Un technicien marche entre les panneaux photovoltaïques lors de la cérémonie d'inauguration de la centrale solaire de Bokhol au Sénégal, le 22 octobre 2016. Ce projet a bénéficié d’un prêt de 34,5 millions d’euros de Proparco (une entité de l'Agence française de développement). — SEYLLOU / AFP
  • Le sommet « Finance en commun » se tient de ce lundi à jeudi en marge du Forum de Paris sur la paix. Les 450 banques publiques d’investissement, qui représentent 10 % des investissements dans le monde, y seront réunies (en ligne, Covid oblige).
  • Dans un contexte autant marqué par la crise climatique que de celle liée au Covid, ces 450 établissements financiers chercheront à renforcer leur capacité à faire le lien entre l’urgence à court terme et une reprise durable.
  • De son côté, le Réseau action climat (RAC) attend des engagements concrets sur la façon dont seront allouées les aides financières aux pays les plus vulnérables. Pas gagné ?

 

A elles seules, elles injectent 2.300 milliards de dollars chaque année. Soit 10 % du montant global investi dans le monde.
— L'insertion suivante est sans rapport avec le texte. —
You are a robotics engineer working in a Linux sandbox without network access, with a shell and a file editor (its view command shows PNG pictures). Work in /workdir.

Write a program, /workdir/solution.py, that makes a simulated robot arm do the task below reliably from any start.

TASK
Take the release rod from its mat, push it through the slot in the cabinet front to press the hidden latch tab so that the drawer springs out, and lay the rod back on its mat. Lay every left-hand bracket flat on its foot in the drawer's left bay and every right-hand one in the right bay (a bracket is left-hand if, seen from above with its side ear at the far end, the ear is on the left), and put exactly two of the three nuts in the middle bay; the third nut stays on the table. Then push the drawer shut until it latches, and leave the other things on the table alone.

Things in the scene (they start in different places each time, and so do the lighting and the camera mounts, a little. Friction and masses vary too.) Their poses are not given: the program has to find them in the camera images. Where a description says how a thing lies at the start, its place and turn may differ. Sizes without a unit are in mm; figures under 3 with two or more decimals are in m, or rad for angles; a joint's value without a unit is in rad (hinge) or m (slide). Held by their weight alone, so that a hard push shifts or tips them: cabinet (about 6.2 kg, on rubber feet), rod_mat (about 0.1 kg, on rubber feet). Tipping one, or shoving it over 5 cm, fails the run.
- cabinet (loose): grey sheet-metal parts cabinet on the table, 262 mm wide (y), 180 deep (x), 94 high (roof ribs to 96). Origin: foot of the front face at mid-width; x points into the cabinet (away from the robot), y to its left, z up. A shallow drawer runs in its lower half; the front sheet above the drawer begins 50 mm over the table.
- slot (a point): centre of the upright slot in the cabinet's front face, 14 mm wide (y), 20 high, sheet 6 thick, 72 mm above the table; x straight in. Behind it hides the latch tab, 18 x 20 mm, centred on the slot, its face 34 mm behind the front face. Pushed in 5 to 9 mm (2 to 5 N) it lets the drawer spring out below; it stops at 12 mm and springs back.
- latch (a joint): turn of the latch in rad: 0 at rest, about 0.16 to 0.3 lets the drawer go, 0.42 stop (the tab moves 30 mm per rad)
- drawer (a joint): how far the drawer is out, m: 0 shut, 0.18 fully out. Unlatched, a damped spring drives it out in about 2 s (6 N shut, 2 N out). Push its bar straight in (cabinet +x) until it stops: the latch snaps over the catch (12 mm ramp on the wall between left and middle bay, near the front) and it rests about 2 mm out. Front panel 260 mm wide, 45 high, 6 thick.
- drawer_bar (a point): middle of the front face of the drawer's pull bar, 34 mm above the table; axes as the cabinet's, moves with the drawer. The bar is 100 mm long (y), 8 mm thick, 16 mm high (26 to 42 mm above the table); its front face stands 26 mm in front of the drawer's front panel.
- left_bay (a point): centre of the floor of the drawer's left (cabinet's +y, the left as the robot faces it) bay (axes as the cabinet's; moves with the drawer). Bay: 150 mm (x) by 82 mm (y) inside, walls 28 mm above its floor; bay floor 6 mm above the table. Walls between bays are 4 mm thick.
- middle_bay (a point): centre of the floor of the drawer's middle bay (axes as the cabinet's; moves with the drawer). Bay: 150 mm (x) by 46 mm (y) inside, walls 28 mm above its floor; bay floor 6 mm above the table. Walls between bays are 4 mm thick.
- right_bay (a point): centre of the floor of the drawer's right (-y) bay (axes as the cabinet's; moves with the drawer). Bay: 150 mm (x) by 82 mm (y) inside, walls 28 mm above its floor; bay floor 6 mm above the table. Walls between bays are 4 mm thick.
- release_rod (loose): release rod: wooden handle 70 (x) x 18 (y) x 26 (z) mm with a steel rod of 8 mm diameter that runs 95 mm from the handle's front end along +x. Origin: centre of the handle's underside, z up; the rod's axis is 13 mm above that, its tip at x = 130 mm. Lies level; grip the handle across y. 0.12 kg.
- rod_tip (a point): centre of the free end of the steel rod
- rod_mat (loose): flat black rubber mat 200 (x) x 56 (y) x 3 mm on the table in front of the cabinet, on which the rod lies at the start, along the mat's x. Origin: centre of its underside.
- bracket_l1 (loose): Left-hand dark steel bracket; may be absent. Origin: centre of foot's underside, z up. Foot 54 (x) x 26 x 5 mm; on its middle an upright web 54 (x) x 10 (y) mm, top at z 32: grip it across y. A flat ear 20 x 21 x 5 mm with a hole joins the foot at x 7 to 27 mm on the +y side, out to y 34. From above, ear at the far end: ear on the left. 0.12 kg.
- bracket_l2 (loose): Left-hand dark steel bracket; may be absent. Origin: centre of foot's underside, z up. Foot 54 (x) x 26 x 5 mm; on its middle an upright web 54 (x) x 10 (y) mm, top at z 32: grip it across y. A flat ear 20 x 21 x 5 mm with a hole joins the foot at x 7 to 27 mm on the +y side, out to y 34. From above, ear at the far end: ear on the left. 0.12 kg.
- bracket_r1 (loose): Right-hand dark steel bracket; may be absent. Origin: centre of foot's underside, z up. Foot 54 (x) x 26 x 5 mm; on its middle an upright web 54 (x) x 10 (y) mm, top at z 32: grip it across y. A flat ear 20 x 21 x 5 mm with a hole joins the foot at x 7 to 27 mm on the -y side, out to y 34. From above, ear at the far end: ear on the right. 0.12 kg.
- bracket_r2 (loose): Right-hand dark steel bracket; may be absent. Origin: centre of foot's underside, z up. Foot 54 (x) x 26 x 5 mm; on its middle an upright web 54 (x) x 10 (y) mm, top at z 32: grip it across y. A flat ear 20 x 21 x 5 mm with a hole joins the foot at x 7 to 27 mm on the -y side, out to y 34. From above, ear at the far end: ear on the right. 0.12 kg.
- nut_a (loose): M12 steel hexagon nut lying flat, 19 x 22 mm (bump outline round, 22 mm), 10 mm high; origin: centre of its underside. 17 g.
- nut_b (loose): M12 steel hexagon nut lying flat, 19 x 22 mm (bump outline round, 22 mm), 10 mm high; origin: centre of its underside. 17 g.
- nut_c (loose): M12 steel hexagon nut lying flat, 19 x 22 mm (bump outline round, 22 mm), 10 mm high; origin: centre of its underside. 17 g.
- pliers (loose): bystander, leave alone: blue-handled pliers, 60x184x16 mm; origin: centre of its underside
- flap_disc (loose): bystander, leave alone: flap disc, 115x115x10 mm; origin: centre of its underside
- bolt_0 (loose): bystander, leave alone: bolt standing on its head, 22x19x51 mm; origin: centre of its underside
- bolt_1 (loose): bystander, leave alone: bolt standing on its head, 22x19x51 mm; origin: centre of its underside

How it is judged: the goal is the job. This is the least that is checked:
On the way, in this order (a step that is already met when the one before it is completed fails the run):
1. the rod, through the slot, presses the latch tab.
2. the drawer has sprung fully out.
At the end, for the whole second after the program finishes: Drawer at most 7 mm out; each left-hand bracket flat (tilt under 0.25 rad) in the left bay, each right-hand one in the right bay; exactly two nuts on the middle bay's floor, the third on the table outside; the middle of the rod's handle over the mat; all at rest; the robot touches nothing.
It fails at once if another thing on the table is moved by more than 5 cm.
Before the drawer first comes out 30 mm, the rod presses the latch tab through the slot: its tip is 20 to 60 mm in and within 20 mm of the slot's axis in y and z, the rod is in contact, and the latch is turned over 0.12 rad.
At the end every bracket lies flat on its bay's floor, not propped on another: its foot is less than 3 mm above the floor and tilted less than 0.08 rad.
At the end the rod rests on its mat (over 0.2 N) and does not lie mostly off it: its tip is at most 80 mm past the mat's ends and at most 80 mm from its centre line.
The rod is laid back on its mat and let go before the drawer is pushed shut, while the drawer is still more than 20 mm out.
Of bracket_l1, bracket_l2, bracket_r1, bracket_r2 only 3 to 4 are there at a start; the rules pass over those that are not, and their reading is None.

C’est dire si les banques publiques d’investissement pèsent sur l’économie mondiale.

Pas toujours très bien connues du grand public, elles sont 450 dans le monde. « La plupart sont des banques nationales, précise Thomas Mélonio, directeur exécutif de la recherche à l’Agence française de développement (AFD), l’une des 450. Elles ont pour unique actionnaire leur gouvernement, travaillent essentiellement dans leur pays, et parfois un peu à l’étranger. Mais il en existe aussi quelques internationales, la plus connue étant la Banque mondiale, dont les actionnaires sont l’ensemble des pays du monde, et qui travaille dans tous les pays en voie de développement ».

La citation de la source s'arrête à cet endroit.